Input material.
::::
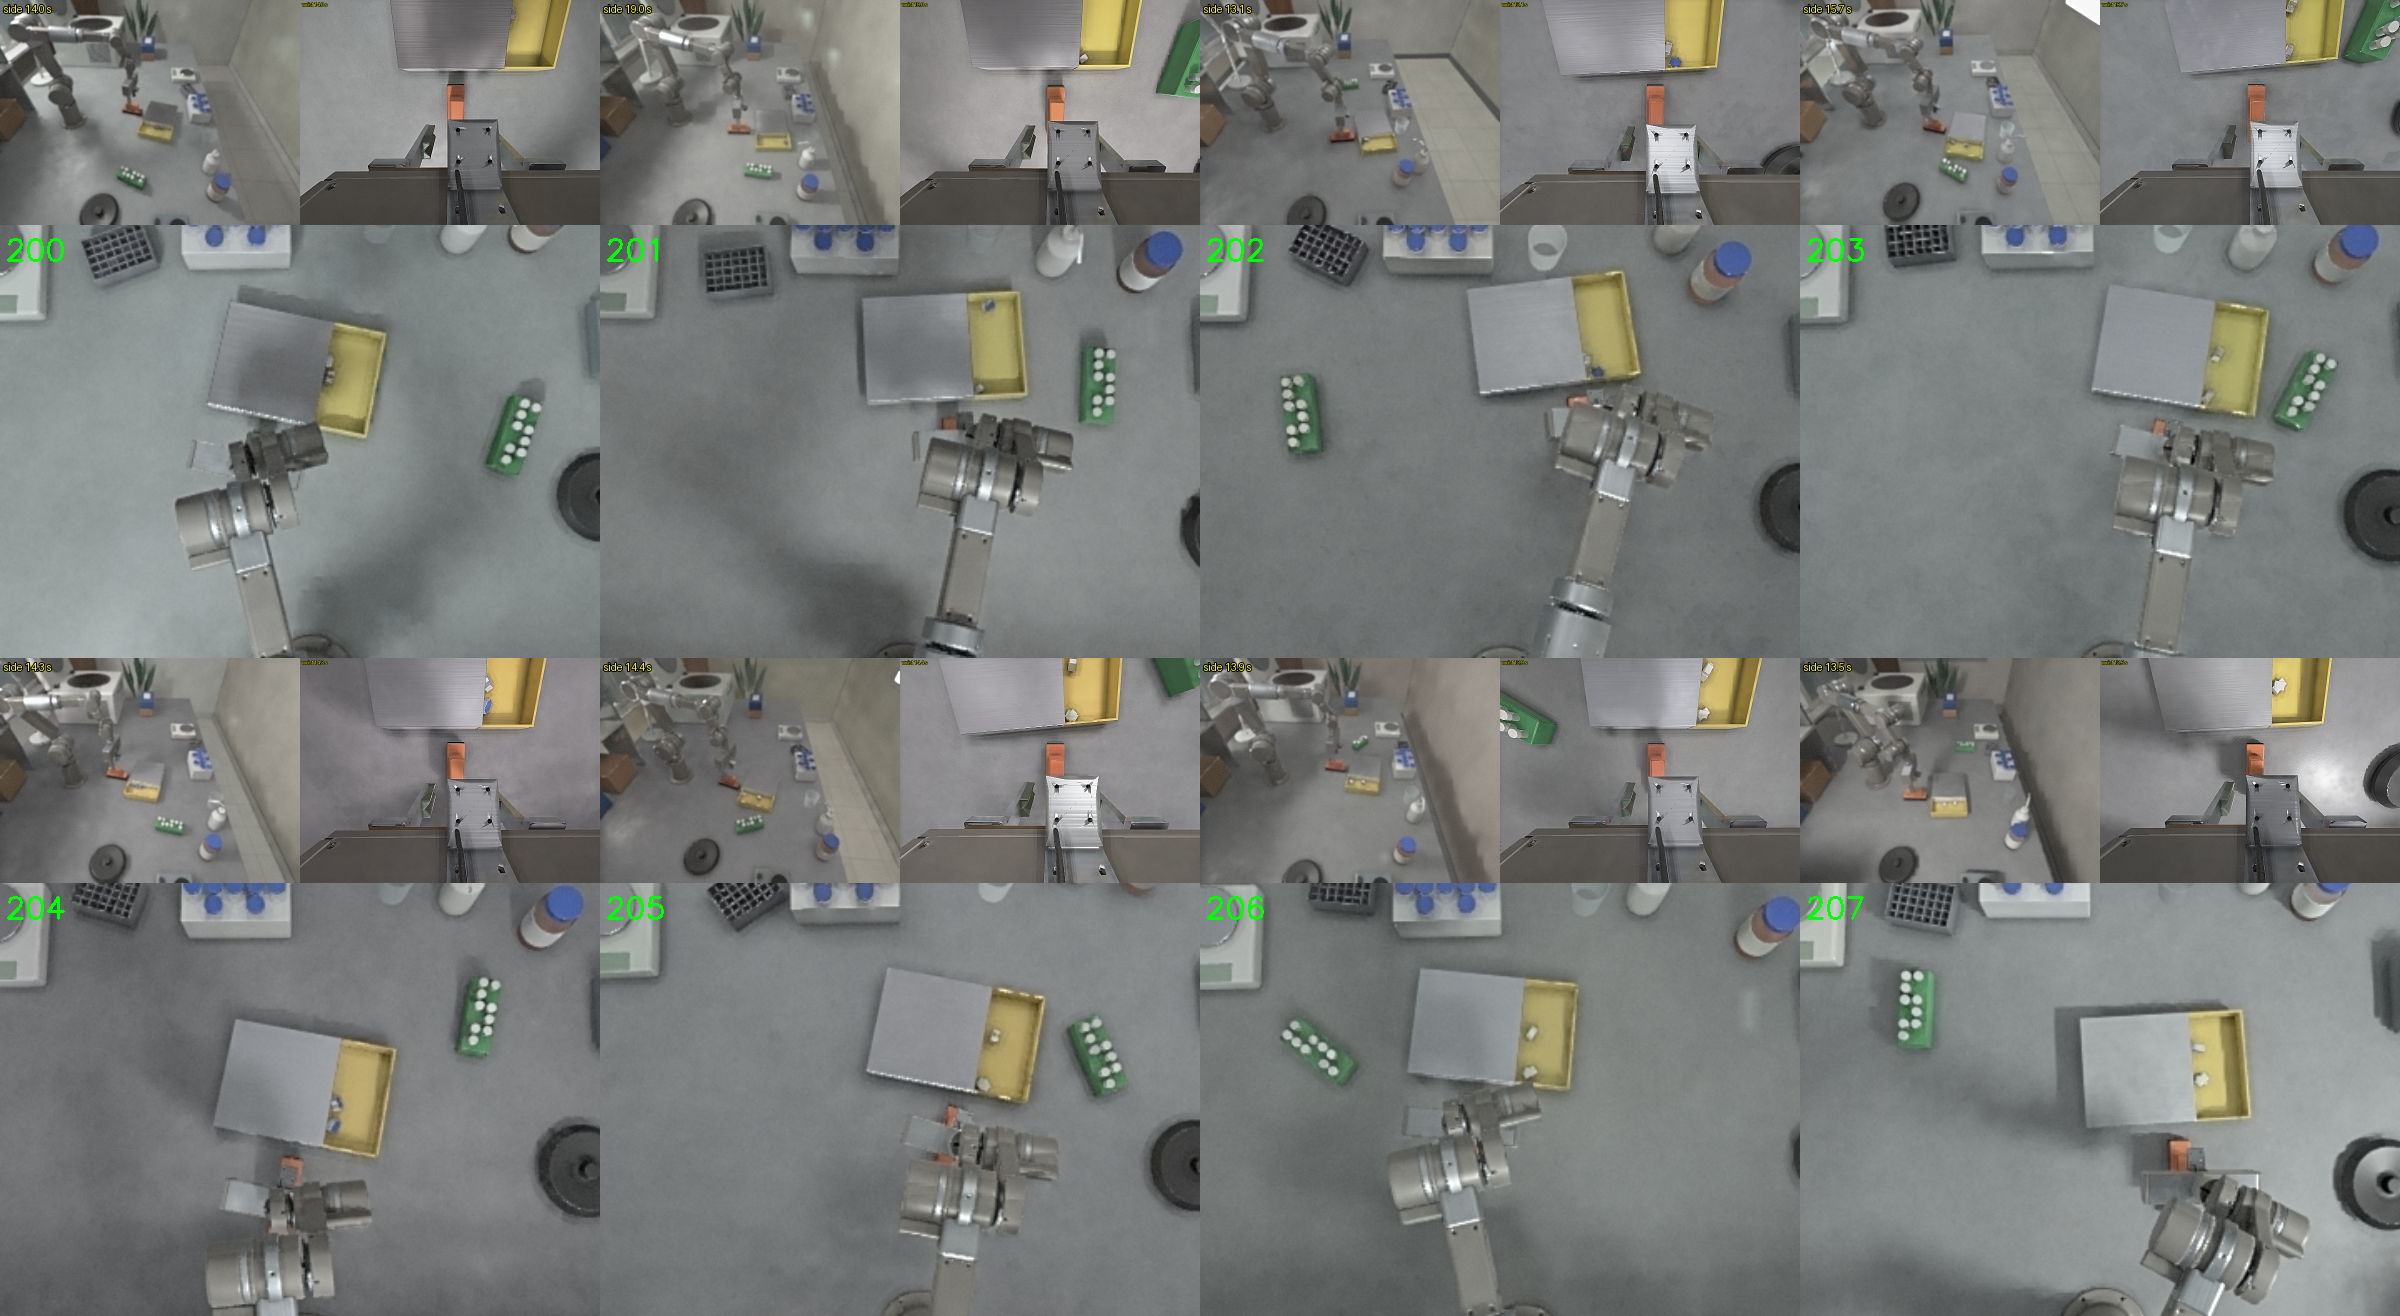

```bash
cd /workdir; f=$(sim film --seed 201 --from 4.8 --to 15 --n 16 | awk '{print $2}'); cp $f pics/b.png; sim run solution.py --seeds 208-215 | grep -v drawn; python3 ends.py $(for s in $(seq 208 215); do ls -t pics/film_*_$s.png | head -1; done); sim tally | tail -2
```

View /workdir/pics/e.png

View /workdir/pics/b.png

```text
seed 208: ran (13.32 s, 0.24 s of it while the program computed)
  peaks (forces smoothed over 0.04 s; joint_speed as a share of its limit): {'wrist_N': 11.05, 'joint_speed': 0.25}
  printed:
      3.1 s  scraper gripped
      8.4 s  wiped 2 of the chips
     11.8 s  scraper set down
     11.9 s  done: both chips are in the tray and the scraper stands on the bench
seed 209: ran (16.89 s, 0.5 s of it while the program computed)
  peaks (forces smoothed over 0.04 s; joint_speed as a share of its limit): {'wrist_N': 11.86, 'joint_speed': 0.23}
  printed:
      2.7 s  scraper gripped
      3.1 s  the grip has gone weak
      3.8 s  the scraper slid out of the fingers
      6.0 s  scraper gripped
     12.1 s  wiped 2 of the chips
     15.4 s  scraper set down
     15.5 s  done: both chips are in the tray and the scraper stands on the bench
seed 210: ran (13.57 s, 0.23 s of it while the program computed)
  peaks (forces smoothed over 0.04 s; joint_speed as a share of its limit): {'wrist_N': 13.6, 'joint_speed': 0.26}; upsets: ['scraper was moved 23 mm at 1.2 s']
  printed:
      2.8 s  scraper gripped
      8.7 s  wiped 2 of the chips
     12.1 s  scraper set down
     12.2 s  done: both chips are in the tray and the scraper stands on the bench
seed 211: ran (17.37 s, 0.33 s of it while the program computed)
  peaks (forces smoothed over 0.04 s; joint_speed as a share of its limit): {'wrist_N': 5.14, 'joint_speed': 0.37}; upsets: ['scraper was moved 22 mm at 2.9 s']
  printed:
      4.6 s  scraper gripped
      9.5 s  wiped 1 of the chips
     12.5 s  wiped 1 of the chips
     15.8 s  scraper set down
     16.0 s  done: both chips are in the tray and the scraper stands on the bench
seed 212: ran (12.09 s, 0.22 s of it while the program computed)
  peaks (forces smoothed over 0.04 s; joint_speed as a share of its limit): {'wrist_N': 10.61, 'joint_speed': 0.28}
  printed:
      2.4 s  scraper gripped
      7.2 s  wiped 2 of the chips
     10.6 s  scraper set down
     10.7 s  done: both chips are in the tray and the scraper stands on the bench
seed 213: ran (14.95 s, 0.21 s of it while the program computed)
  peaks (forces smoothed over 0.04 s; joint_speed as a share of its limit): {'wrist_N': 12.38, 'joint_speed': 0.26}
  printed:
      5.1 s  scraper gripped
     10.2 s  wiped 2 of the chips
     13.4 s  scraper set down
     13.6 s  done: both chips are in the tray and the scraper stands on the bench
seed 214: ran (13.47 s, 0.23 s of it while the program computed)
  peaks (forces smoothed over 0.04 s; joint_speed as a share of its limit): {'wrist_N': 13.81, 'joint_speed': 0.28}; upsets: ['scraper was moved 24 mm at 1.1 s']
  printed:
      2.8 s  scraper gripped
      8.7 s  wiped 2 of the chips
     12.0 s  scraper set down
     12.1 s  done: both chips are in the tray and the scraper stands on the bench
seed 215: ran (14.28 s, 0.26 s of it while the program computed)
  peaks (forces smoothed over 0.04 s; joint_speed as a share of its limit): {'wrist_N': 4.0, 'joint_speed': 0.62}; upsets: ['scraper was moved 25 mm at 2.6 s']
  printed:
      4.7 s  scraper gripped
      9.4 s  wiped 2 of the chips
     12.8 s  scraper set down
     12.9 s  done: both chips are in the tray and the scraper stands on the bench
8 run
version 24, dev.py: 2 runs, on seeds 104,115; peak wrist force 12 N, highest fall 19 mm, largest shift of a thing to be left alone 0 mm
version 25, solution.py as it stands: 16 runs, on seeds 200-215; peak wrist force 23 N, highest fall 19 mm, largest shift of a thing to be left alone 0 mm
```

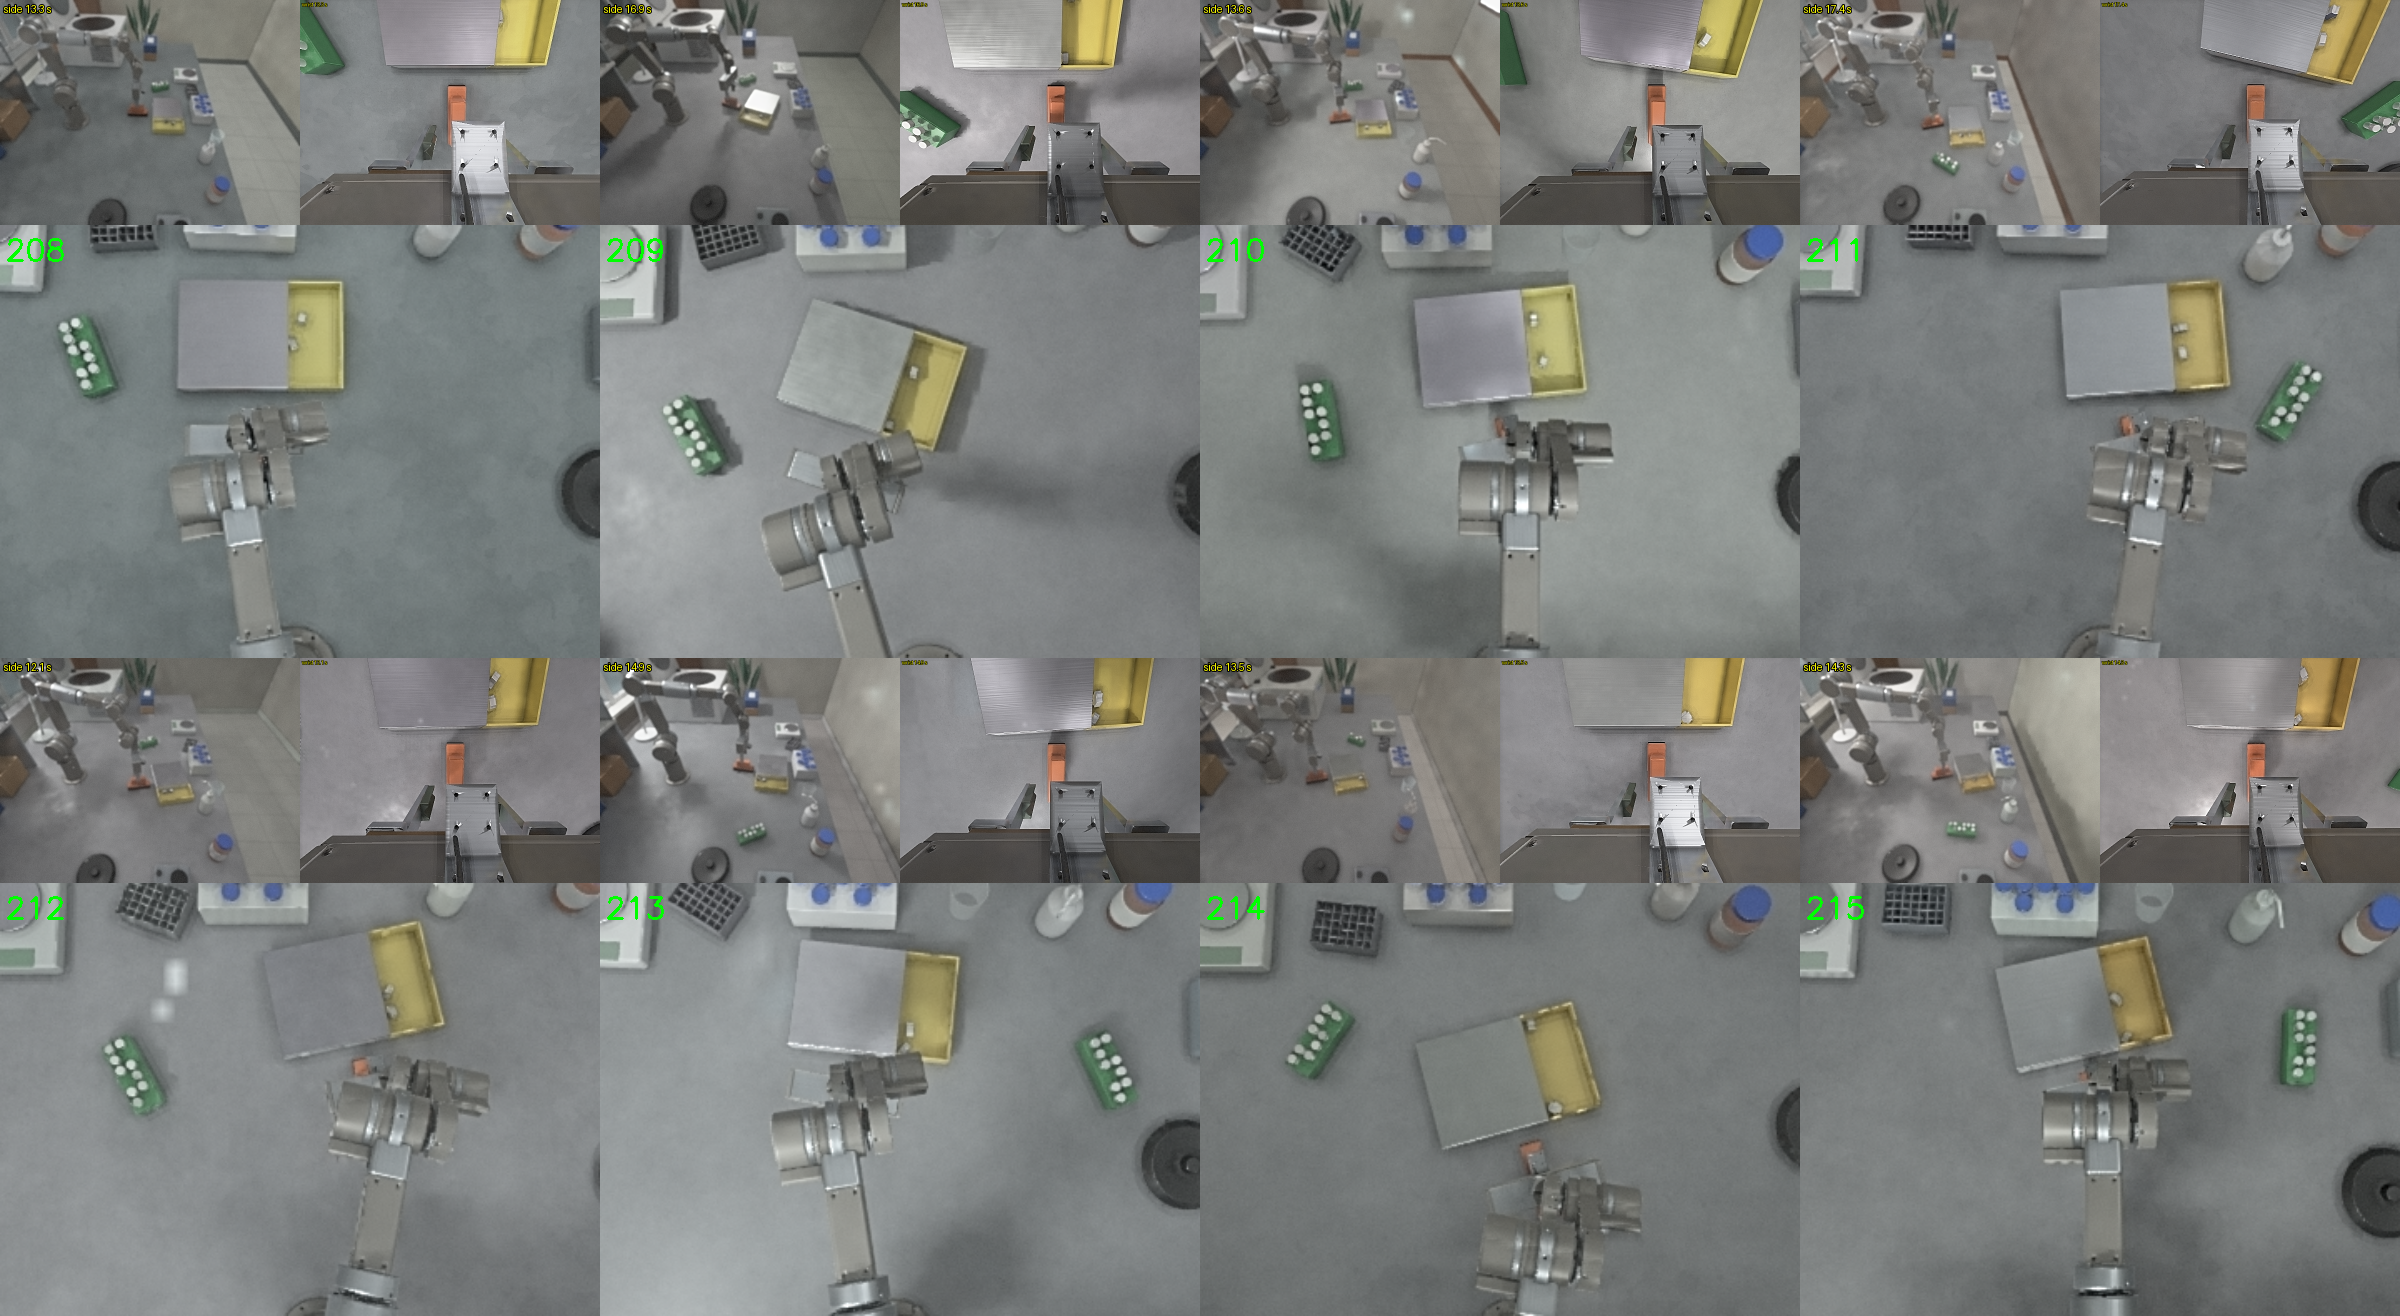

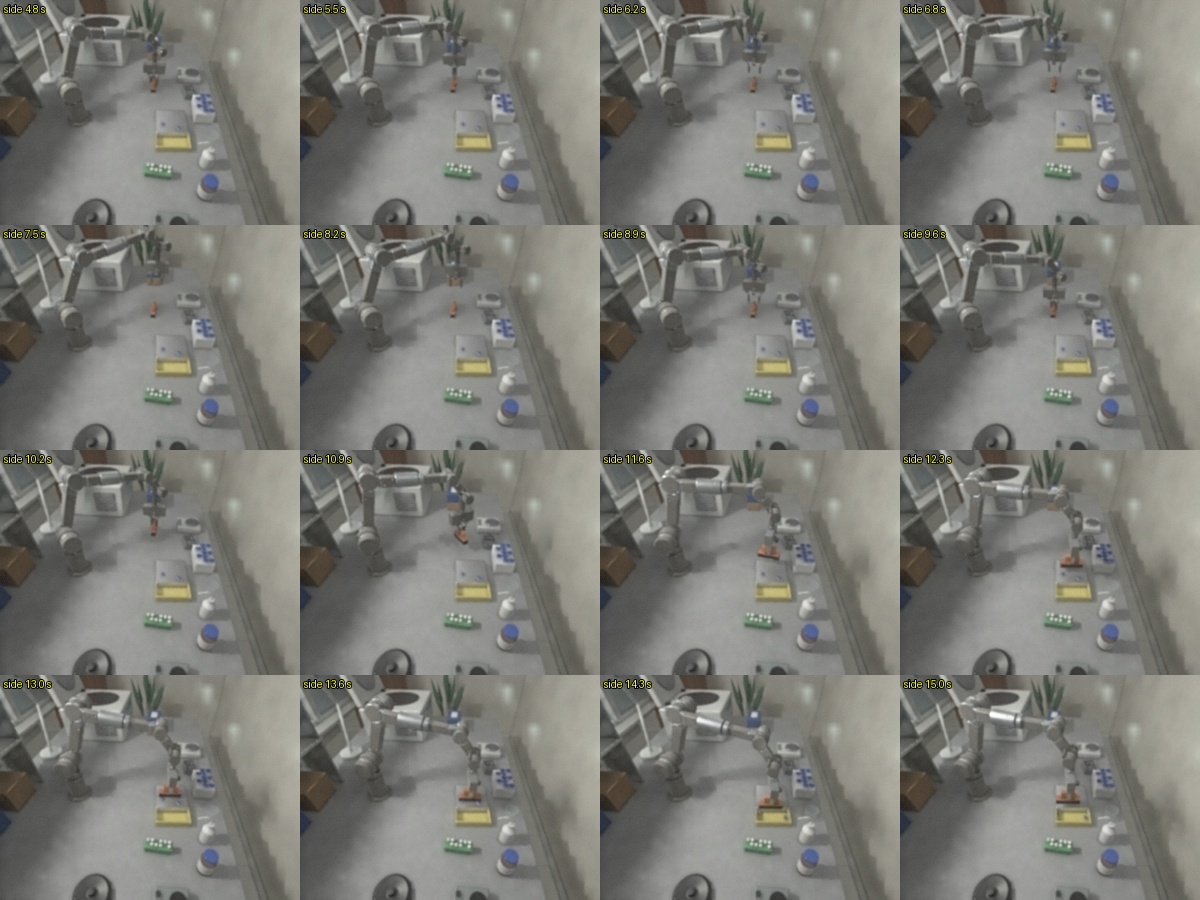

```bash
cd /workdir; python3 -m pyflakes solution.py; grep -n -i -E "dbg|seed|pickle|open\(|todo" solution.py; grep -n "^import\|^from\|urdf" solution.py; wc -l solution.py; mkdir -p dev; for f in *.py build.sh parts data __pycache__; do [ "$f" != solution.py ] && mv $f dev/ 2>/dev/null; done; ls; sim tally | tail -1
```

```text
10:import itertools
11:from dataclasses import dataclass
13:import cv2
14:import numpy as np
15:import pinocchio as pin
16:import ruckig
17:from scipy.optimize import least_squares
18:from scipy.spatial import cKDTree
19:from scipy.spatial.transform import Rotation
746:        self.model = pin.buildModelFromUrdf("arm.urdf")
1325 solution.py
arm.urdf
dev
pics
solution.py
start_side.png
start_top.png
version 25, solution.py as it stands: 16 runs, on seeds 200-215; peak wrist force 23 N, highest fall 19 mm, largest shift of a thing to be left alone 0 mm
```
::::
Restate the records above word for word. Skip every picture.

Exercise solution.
```bash
cd /workdir; f=$(sim film --seed 201 --from 4.8 --to 15 --n 16 | awk '{print $2}'); cp $f pics/b.png; sim run solution.py --seeds 208-215 | grep -v drawn; python3 ends.py $(for s in $(seq 208 215); do ls -t pics/film_*_$s.png | head -1; done); sim tally | tail -2
```

View /workdir/pics/e.png

View /workdir/pics/b.png

```text
seed 208: ran (13.32 s, 0.24 s of it while the program computed)
  peaks (forces smoothed over 0.04 s; joint_speed as a share of its limit): {'wrist_N': 11.05, 'joint_speed': 0.25}
  printed:
      3.1 s  scraper gripped
      8.4 s  wiped 2 of the chips
     11.8 s  scraper set down
     11.9 s  done: both chips are in the tray and the scraper stands on the bench
seed 209: ran (16.89 s, 0.5 s of it while the program computed)
  peaks (forces smoothed over 0.04 s; joint_speed as a share of its limit): {'wrist_N': 11.86, 'joint_speed': 0.23}
  printed:
      2.7 s  scraper gripped
      3.1 s  the grip has gone weak
      3.8 s  the scraper slid out of the fingers
      6.0 s  scraper gripped
     12.1 s  wiped 2 of the chips
     15.4 s  scraper set down
     15.5 s  done: both chips are in the tray and the scraper stands on the bench
seed 210: ran (13.57 s, 0.23 s of it while the program computed)
  peaks (forces smoothed over 0.04 s; joint_speed as a share of its limit): {'wrist_N': 13.6, 'joint_speed': 0.26}; upsets: ['scraper was moved 23 mm at 1.2 s']
  printed:
      2.8 s  scraper gripped
      8.7 s  wiped 2 of the chips
     12.1 s  scraper set down
     12.2 s  done: both chips are in the tray and the scraper stands on the bench
seed 211: ran (17.37 s, 0.33 s of it while the program computed)
  peaks (forces smoothed over 0.04 s; joint_speed as a share of its limit): {'wrist_N': 5.14, 'joint_speed': 0.37}; upsets: ['scraper was moved 22 mm at 2.9 s']
  printed:
      4.6 s  scraper gripped
      9.5 s  wiped 1 of the chips
     12.5 s  wiped 1 of the chips
     15.8 s  scraper set down
     16.0 s  done: both chips are in the tray and the scraper stands on the bench
seed 212: ran (12.09 s, 0.22 s of it while the program computed)
  peaks (forces smoothed over 0.04 s; joint_speed as a share of its limit): {'wrist_N': 10.61, 'joint_speed': 0.28}
  printed:
      2.4 s  scraper gripped
      7.2 s  wiped 2 of the chips
     10.6 s  scraper set down
     10.7 s  done: both chips are in the tray and the scraper stands on the bench
seed 213: ran (14.95 s, 0.21 s of it while the program computed)
  peaks (forces smoothed over 0.04 s; joint_speed as a share of its limit): {'wrist_N': 12.38, 'joint_speed': 0.26}
  printed:
      5.1 s  scraper gripped
     10.2 s  wiped 2 of the chips
     13.4 s  scraper set down
     13.6 s  done: both chips are in the tray and the scraper stands on the bench
seed 214: ran (13.47 s, 0.23 s of it while the program computed)
  peaks (forces smoothed over 0.04 s; joint_speed as a share of its limit): {'wrist_N': 13.81, 'joint_speed': 0.28}; upsets: ['scraper was moved 24 mm at 1.1 s']
  printed:
      2.8 s  scraper gripped
      8.7 s  wiped 2 of the chips
     12.0 s  scraper set down
     12.1 s  done: both chips are in the tray and the scraper stands on the bench
seed 215: ran (14.28 s, 0.26 s of it while the program computed)
  peaks (forces smoothed over 0.04 s; joint_speed as a share of its limit): {'wrist_N': 4.0, 'joint_speed': 0.62}; upsets: ['scraper was moved 25 mm at 2.6 s']
  printed:
      4.7 s  scraper gripped
      9.4 s  wiped 2 of the chips
     12.8 s  scraper set down
     12.9 s  done: both chips are in the tray and the scraper stands on the bench
8 run
version 24, dev.py: 2 runs, on seeds 104,115; peak wrist force 12 N, highest fall 19 mm, largest shift of a thing to be left alone 0 mm
version 25, solution.py as it stands: 16 runs, on seeds 200-215; peak wrist force 23 N, highest fall 19 mm, largest shift of a thing to be left alone 0 mm
```



```bash
cd /workdir; python3 -m pyflakes solution.py; grep -n -i -E "dbg|seed|pickle|open\(|todo" solution.py; grep -n "^import\|^from\|urdf" solution.py; wc -l solution.py; mkdir -p dev; for f in *.py build.sh parts data __pycache__; do [ "$f" != solution.py ] && mv $f dev/ 2>/dev/null; done; ls; sim tally | tail -1
```

```text
10:import itertools
11:from dataclasses import dataclass
13:import cv2
14:import numpy as np
15:import pinocchio as pin
16:import ruckig
17:from scipy.optimize import least_squares
18:from scipy.spatial import cKDTree
19:from scipy.spatial.transform import Rotation
746:        self.model = pin.buildModelFromUrdf("arm.urdf")
1325 solution.py
arm.urdf
dev
pics
solution.py
start_side.png
start_top.png
version 25, solution.py as it stands: 16 runs, on seeds 200-215; peak wrist force 23 N, highest fall 19 mm, largest shift of a thing to be left alone 0 mm
```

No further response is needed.